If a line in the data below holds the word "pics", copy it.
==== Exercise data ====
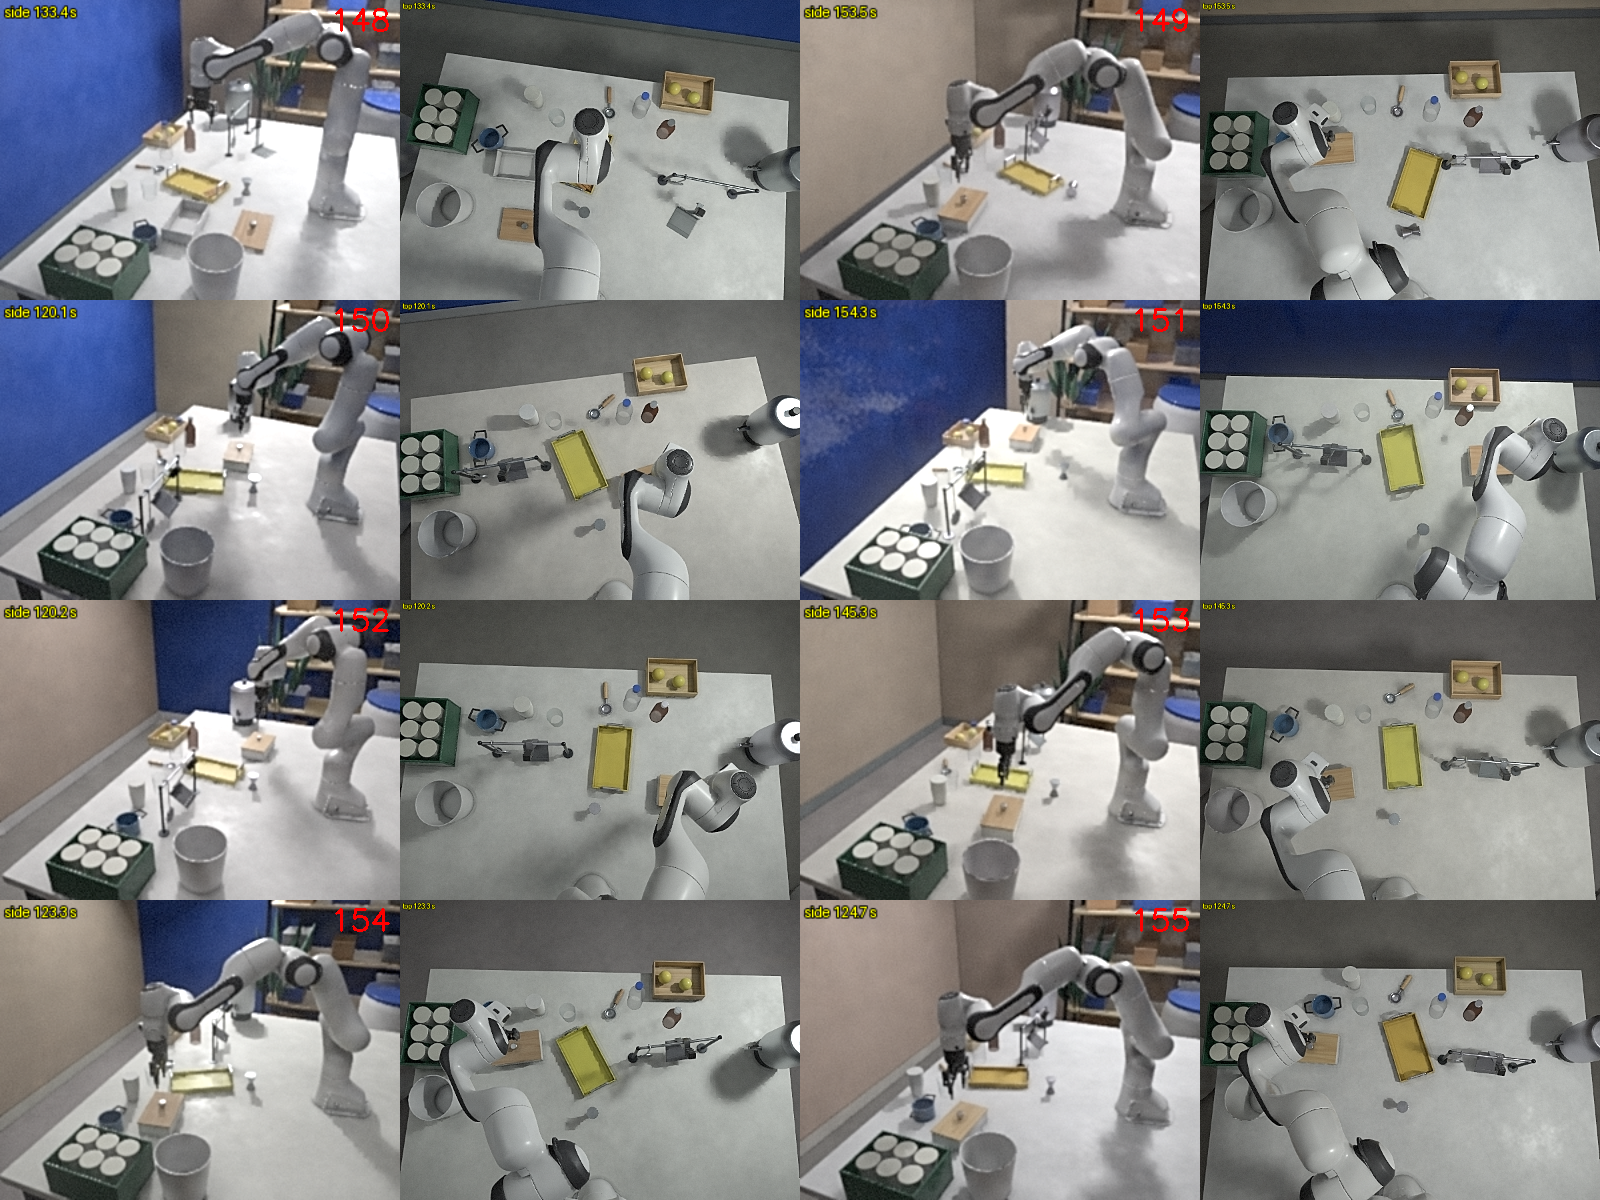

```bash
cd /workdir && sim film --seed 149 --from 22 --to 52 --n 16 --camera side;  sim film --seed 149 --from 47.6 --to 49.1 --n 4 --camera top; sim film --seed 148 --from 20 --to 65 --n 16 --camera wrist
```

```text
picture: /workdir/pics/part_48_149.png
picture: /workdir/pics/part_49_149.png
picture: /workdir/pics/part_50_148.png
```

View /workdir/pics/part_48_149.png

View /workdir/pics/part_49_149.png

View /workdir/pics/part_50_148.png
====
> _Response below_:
picture: /workdir/pics/part_48_149.png
picture: /workdir/pics/part_49_149.png
picture: /workdir/pics/part_50_148.png
View /workdir/pics/part_48_149.png
View /workdir/pics/part_49_149.png
View /workdir/pics/part_50_148.png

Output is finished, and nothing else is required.